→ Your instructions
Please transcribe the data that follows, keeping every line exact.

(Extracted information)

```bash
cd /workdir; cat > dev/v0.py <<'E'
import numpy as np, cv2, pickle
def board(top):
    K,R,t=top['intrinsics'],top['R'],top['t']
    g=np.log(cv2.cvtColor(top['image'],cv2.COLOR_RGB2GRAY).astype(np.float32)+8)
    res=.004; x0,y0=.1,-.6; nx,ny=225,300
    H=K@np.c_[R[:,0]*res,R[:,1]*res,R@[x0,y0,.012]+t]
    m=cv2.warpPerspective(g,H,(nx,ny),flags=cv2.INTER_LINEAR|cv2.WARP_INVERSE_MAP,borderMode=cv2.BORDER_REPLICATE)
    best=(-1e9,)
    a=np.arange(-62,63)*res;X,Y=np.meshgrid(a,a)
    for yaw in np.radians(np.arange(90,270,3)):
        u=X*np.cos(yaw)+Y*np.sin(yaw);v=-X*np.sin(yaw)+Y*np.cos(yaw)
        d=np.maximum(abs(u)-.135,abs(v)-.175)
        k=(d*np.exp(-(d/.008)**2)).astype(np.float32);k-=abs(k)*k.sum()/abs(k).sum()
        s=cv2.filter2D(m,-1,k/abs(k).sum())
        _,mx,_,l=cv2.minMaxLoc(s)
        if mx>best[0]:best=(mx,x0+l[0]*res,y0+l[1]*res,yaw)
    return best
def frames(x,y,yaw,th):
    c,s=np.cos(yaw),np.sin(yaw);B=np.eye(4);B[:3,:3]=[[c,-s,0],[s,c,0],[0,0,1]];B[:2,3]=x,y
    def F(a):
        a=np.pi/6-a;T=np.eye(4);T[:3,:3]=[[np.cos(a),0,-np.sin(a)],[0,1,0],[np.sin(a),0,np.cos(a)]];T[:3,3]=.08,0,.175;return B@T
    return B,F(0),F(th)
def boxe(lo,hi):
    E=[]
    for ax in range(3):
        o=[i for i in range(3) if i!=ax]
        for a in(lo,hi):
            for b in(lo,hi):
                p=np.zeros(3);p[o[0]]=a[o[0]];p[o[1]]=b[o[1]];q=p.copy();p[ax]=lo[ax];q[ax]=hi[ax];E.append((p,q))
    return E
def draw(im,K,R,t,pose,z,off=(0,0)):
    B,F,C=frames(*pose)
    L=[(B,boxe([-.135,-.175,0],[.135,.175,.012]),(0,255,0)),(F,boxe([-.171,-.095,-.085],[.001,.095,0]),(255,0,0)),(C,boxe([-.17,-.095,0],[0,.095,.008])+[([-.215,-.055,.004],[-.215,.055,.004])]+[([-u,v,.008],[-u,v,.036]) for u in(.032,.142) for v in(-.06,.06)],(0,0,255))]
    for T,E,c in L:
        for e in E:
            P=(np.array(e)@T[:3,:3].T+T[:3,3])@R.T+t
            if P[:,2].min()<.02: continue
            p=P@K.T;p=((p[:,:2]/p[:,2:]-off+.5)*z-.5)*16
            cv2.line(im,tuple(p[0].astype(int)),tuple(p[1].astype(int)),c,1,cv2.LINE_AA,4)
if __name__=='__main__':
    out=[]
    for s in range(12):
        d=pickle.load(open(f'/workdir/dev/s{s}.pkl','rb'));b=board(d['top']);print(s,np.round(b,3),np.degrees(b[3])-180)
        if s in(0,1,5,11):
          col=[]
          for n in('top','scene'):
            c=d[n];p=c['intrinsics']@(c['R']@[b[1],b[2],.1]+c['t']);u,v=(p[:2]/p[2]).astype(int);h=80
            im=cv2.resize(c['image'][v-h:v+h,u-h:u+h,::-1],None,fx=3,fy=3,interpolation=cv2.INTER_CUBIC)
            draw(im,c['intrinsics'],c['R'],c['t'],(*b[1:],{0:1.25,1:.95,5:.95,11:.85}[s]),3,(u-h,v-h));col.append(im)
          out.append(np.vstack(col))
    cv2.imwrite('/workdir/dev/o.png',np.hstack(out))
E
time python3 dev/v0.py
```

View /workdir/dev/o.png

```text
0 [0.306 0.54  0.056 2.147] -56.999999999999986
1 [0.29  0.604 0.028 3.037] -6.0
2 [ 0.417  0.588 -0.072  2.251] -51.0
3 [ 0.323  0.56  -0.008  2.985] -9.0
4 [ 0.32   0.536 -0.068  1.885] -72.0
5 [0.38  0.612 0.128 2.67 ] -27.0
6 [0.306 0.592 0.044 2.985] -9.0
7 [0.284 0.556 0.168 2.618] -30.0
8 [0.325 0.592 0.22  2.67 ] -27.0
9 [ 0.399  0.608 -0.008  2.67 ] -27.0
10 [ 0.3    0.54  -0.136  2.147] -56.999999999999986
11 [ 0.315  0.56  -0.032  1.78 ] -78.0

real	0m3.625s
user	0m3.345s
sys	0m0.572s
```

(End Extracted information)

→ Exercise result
```bash
cd /workdir; cat > dev/v0.py <<'E'
import numpy as np, cv2, pickle
def board(top):
    K,R,t=top['intrinsics'],top['R'],top['t']
    g=np.log(cv2.cvtColor(top['image'],cv2.COLOR_RGB2GRAY).astype(np.float32)+8)
    res=.004; x0,y0=.1,-.6; nx,ny=225,300
    H=K@np.c_[R[:,0]*res,R[:,1]*res,R@[x0,y0,.012]+t]
    m=cv2.warpPerspective(g,H,(nx,ny),flags=cv2.INTER_LINEAR|cv2.WARP_INVERSE_MAP,borderMode=cv2.BORDER_REPLICATE)
    best=(-1e9,)
    a=np.arange(-62,63)*res;X,Y=np.meshgrid(a,a)
    for yaw in np.radians(np.arange(90,270,3)):
        u=X*np.cos(yaw)+Y*np.sin(yaw);v=-X*np.sin(yaw)+Y*np.cos(yaw)
        d=np.maximum(abs(u)-.135,abs(v)-.175)
        k=(d*np.exp(-(d/.008)**2)).astype(np.float32);k-=abs(k)*k.sum()/abs(k).sum()
        s=cv2.filter2D(m,-1,k/abs(k).sum())
        _,mx,_,l=cv2.minMaxLoc(s)
        if mx>best[0]:best=(mx,x0+l[0]*res,y0+l[1]*res,yaw)
    return best
def frames(x,y,yaw,th):
    c,s=np.cos(yaw),np.sin(yaw);B=np.eye(4);B[:3,:3]=[[c,-s,0],[s,c,0],[0,0,1]];B[:2,3]=x,y
    def F(a):
        a=np.pi/6-a;T=np.eye(4);T[:3,:3]=[[np.cos(a),0,-np.sin(a)],[0,1,0],[np.sin(a),0,np.cos(a)]];T[:3,3]=.08,0,.175;return B@T
    return B,F(0),F(th)
def boxe(lo,hi):
    E=[]
    for ax in range(3):
        o=[i for i in range(3) if i!=ax]
        for a in(lo,hi):
            for b in(lo,hi):
                p=np.zeros(3);p[o[0]]=a[o[0]];p[o[1]]=b[o[1]];q=p.copy();p[ax]=lo[ax];q[ax]=hi[ax];E.append((p,q))
    return E
def draw(im,K,R,t,pose,z,off=(0,0)):
    B,F,C=frames(*pose)
    L=[(B,boxe([-.135,-.175,0],[.135,.175,.012]),(0,255,0)),(F,boxe([-.171,-.095,-.085],[.001,.095,0]),(255,0,0)),(C,boxe([-.17,-.095,0],[0,.095,.008])+[([-.215,-.055,.004],[-.215,.055,.004])]+[([-u,v,.008],[-u,v,.036]) for u in(.032,.142) for v in(-.06,.06)],(0,0,255))]
    for T,E,c in L:
        for e in E:
            P=(np.array(e)@T[:3,:3].T+T[:3,3])@R.T+t
            if P[:,2].min()<.02: continue
            p=P@K.T;p=((p[:,:2]/p[:,2:]-off+.5)*z-.5)*16
            cv2.line(im,tuple(p[0].astype(int)),tuple(p[1].astype(int)),c,1,cv2.LINE_AA,4)
if __name__=='__main__':
    out=[]
    for s in range(12):
        d=pickle.load(open(f'/workdir/dev/s{s}.pkl','rb'));b=board(d['top']);print(s,np.round(b,3),np.degrees(b[3])-180)
        if s in(0,1,5,11):
          col=[]
          for n in('top','scene'):
            c=d[n];p=c['intrinsics']@(c['R']@[b[1],b[2],.1]+c['t']);u,v=(p[:2]/p[2]).astype(int);h=80
            im=cv2.resize(c['image'][v-h:v+h,u-h:u+h,::-1],None,fx=3,fy=3,interpolation=cv2.INTER_CUBIC)
            draw(im,c['intrinsics'],c['R'],c['t'],(*b[1:],{0:1.25,1:.95,5:.95,11:.85}[s]),3,(u-h,v-h));col.append(im)
          out.append(np.vstack(col))
    cv2.imwrite('/workdir/dev/o.png',np.hstack(out))
E
time python3 dev/v0.py
```

View /workdir/dev/o.png

```text
0 [0.306 0.54  0.056 2.147] -56.999999999999986
1 [0.29  0.604 0.028 3.037] -6.0
2 [ 0.417  0.588 -0.072  2.251] -51.0
3 [ 0.323  0.56  -0.008  2.985] -9.0
4 [ 0.32   0.536 -0.068  1.885] -72.0
5 [0.38  0.612 0.128 2.67 ] -27.0
6 [0.306 0.592 0.044 2.985] -9.0
7 [0.284 0.556 0.168 2.618] -30.0
8 [0.325 0.592 0.22  2.67 ] -27.0
9 [ 0.399  0.608 -0.008  2.67 ] -27.0
10 [ 0.3    0.54  -0.136  2.147] -56.999999999999986
11 [ 0.315  0.56  -0.032  1.78 ] -78.0

real	0m3.625s
user	0m3.345s
sys	0m0.572s
```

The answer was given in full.